While the international exhibition industry has always aspired to keep ahead of government regulations, especially those regarding access and facilities for the disabled, the Disability Discrimination Act of 1995 has given rise to a new and challenging set of issues that could prove costly to resolve.

In what many will hope does not set a precedent, an Australian multiplex cinema is about to be re-launched, despite the fact that it is less than five years old. The refurbishment was undertaken in order to provide increased facilities for disabled people and was prompted by a successful legal challenge.

A wheelchair-bound teenager complained to the Human Rights and Equal Opportunity Commission about the six-screen Reading Boadwalk Cinema at Mandurah, when it was still brand new. Her complaint was not that there were no facilities for physically handicapped people like herself, but that she had to sit too close to the screen or be carried to a seat. When that action failed she took legal action and an out-of-court settlement was reached.

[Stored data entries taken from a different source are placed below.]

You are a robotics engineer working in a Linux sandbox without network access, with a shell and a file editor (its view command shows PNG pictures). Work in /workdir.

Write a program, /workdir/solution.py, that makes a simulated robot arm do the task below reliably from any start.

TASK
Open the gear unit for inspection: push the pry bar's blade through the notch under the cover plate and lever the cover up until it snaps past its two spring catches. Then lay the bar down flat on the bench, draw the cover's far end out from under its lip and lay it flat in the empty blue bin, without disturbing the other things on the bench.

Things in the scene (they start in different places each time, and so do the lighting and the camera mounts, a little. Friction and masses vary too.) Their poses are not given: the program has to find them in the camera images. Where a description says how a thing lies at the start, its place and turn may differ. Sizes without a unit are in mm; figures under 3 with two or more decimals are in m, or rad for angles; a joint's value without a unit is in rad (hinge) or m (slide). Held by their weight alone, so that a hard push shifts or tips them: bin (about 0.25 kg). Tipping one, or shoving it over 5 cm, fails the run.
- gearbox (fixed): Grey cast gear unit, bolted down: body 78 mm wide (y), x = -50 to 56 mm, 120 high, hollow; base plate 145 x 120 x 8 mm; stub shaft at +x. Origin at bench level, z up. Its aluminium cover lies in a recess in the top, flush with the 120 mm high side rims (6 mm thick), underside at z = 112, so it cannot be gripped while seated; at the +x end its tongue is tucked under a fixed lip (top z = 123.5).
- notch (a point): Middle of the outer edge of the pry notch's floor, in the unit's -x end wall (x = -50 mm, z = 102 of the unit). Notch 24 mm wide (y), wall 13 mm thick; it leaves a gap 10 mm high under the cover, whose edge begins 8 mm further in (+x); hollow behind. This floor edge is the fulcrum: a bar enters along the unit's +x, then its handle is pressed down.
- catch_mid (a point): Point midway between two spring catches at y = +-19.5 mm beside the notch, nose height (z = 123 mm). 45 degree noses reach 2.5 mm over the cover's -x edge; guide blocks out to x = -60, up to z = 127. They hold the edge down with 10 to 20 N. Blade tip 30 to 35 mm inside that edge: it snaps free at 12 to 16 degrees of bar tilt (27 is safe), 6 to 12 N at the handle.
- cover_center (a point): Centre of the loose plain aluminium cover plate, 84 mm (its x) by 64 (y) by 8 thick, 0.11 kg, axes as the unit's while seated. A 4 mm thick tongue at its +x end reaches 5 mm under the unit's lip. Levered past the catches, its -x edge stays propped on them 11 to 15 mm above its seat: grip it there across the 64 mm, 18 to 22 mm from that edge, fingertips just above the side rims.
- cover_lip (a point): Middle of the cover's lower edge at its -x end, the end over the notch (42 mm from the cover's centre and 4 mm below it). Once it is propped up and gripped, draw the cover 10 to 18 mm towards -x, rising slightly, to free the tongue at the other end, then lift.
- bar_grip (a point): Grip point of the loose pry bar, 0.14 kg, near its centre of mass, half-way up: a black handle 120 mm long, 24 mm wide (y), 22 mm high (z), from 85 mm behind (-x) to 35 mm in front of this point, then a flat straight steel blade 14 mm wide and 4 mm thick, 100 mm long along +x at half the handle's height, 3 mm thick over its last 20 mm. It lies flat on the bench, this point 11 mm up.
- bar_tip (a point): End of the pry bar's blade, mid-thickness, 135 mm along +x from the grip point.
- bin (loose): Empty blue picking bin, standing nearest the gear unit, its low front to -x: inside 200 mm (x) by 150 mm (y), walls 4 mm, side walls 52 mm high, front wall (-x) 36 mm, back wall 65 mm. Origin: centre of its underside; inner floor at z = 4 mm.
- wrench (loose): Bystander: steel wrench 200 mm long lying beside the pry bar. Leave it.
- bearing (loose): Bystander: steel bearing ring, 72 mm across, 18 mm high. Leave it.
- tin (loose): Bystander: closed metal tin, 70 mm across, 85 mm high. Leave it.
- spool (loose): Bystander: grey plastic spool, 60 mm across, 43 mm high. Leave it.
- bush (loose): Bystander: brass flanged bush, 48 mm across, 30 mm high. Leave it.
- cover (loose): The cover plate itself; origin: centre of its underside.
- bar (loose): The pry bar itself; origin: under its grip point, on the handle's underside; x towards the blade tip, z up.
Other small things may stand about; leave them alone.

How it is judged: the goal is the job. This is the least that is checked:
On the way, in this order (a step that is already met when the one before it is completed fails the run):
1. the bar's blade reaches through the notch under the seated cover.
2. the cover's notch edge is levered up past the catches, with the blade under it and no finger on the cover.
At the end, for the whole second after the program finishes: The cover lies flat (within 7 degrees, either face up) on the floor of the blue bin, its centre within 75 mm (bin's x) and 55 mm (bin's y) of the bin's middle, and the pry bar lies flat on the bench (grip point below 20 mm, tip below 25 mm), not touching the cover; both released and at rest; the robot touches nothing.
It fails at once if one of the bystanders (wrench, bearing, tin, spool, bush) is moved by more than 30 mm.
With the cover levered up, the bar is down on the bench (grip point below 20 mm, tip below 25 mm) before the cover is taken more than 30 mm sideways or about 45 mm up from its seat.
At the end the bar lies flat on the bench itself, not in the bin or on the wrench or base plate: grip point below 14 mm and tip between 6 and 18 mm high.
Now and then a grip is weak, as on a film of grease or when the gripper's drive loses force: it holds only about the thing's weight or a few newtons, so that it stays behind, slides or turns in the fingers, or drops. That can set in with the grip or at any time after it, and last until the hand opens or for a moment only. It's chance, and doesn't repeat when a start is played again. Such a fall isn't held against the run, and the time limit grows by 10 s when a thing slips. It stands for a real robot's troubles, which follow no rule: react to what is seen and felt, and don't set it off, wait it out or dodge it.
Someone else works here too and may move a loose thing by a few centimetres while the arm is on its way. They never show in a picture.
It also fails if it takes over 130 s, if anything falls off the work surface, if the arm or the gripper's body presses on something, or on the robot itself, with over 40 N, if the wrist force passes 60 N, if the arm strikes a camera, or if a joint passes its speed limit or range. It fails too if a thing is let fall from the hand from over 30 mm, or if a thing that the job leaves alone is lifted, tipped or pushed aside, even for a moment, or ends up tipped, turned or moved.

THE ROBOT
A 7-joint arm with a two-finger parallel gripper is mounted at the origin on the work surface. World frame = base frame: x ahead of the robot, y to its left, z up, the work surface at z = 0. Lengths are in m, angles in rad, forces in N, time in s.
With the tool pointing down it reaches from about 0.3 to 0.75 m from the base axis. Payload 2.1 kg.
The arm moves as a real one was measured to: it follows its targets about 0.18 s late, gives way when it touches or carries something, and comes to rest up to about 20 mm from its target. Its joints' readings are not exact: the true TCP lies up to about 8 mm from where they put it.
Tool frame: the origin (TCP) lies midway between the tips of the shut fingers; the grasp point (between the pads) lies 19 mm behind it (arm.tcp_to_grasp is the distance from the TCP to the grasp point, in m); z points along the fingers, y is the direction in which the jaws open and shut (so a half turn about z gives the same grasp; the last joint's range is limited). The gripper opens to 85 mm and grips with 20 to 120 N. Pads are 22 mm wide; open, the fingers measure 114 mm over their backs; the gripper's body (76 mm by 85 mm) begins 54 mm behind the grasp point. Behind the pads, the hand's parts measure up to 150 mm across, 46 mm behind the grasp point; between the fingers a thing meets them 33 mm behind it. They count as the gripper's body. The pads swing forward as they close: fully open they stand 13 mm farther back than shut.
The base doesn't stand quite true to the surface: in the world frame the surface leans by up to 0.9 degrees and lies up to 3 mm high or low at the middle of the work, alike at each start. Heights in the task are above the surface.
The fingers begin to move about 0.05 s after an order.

The Mandurah City Council, which owns and leases the building to Reading Cinemas, subsequently added suitable seating at the back of the cinema as well as two lifts, at considerable cost. The cost to Reading was fewer seats. But the lesson that has emerged is that no amount of design effort will ever provide complete indemnity.

"We have since doubled our (design) effort in every cinema but it is not possible to be confident that someone won't successfully argue a different case in the future," said Reading chief executive Neil Pentecost. "This dispute was over where people want to sit. Just as you and I might not be able to agree where to sit in a cinema, getting consensus from every disabled community is extremely difficult. You have to consult as widely as you can but it is almost impossible to meet everyone's needs."

The Mandurah cinema is an hour south of Perth on Australia's west coast. It was the second Australian cinema opened by Reading, which now has over 90 screens and is the country's fourth biggest exhibitor. Ironically, Reading regularly uses architect Sandy Blythe, who has long experience designing cinemas and is a para-olympian himself.

But it is not just in the area of special needs that the cinema industry is having to exercise vigilance. The successful case of a teacher who hurt her back after not realising that the seats in a Hoyts Cinema were retractable is a second recent Australian example of the care needed when designing public cinemas. The negligence case, which hinged on the lack of warning signs, was won on appeal in February but a further trial to determine damages has yet to be held.